Gran checked her reflected teeth for lipstick. Given the day's trajectory, it was statistically probable she'd insist Lily apologize to the intern, too, but no: “Don't give him the time of day.”

“He's not going to be asking the time of day. He's going to be asking—”

Gran held up a hand for silence. She poked her head into the hall. “Young man, this is not an appropriate place to loiter.” Lily didn't catch le Tool-beck's reply. Gran turned back to her and winked. Lily would need to run a soup kitchen while maintaining a 4.0 to properly deserve her grandmother. Gran returned to the sinks. “Let's give it a moment,” she said.

A
glug
and a flush and a stall door opened. Mona Rosko, which explained the incredible lurking Nicky. He must be setting up an ambush. Ms. Rosko gave her an assessing stare. “Hello,” Lily said, all Miss Friendly Teen USA, Who in No Way Sicced the Press on Your Possibly Jailbird Daughter. “How are you this afternoon?”

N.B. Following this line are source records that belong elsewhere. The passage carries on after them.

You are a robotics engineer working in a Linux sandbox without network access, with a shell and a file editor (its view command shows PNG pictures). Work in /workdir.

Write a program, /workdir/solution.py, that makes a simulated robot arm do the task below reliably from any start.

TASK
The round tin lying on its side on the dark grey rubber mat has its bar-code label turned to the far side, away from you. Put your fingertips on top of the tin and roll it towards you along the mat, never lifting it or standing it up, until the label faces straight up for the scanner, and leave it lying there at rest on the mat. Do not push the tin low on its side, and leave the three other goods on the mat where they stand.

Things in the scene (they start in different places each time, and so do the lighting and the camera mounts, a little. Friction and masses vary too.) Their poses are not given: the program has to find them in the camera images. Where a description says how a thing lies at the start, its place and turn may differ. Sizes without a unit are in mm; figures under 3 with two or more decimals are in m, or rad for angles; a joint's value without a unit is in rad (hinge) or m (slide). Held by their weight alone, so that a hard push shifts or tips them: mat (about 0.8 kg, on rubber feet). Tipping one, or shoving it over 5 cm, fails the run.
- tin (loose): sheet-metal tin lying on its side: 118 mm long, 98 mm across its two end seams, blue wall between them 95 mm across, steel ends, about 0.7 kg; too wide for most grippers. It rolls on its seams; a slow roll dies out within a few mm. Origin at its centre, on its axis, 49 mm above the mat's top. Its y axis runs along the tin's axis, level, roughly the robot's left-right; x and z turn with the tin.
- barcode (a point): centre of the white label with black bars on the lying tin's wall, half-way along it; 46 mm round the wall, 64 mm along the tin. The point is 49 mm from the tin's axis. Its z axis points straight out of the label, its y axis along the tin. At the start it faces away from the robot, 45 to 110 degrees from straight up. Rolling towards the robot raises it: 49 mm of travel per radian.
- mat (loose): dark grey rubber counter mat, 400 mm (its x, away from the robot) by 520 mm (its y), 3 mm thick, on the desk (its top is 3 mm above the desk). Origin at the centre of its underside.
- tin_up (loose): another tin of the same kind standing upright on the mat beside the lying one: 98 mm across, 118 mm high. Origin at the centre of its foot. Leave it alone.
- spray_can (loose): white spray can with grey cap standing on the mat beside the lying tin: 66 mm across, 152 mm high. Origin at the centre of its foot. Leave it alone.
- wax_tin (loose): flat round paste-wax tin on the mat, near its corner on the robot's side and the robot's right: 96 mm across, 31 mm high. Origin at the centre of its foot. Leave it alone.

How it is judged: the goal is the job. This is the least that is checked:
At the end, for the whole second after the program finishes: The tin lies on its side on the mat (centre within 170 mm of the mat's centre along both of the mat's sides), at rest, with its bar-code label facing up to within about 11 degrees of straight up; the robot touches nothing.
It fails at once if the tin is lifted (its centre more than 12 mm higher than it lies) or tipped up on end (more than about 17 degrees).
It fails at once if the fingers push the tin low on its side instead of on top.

Gran stepped between the two of them, even though she had this master plan wherein Lily fessed up and apologized.

Ms. Rosko held her palms below the tap. The sensor wasn't working right. She waved her hands beneath it like a deranged mime.

“There was a reporter outside,” Gran said, even though it was Lily's screwup and Lily's apology and Nicky Tullbeck was only an intern anyway. Lily would need a 4.0, a soup kitchen, and an Olympic gold medal to properly deserve her grandmother.

“He's just an intern,” she said, because it needed saying.

“I'm not surprised. There'll be opinions today.” Ms. Rosko said
opinions
in a way that made her own very low ones abundantly clear. The water hissed on.

“I was talking to this one before. About your daughter.” Lily's voice was in full-on revolution. Everything came out as if punctuated with a question mark. “I was trying to help. I was trying to get people on your side.” Ms. Rosko pumped the soap dispenser. Lily said, “I thought if everyone knew she's in Afghanistan—it's the kind of thing that would get people rooting for you. I thought—”

“Don't help me.” Ms. Rosko began to lather. It looked like spit.

“I only wanted to explain how—”

“We don't need help from you.” She rinsed.

“The guy outside—he wants confirmation of your daughter's name. Carrie, right? With the army?” There were simple explanations at the ready. No, I said Karen, dear. I said the Marines.

The water shut off without warning. Ms. Rosko's hands were still coated with foam. She waved at the tap. “Know what they charge a month in HOA fees? And they can't even get a faucet working.”

Lily stepped aside. “I didn't have any trouble with this one.”

“You've never had any trouble.”

“Where's Tyson?” Points to Gran for deflecting.

Mona Rosko jerked a soapy thumb toward the next stall. “He's five and a half. Old enough to pee solo. I haven't left him on his lonesome, if that's what you're implying.” There was no actual sign of Tyson, but then there wouldn't be. He was a slight kid. His feet reached nowhere near the floor.

“Gran was only asking.”

“And I was only telling.”

With a simple pair of questions, Lily could wreck this woman. Are you sure it's a good idea to have him in the ladies' room? Won't it lead to (gasp) gender confusion? She wouldn't be
Die Schaden Fräulein
—coming soon to a theater near you!—in front of Gran though. She absolutely would not. “You should speak out at the meeting,” she said instead. “I really think people will be pulling for you.”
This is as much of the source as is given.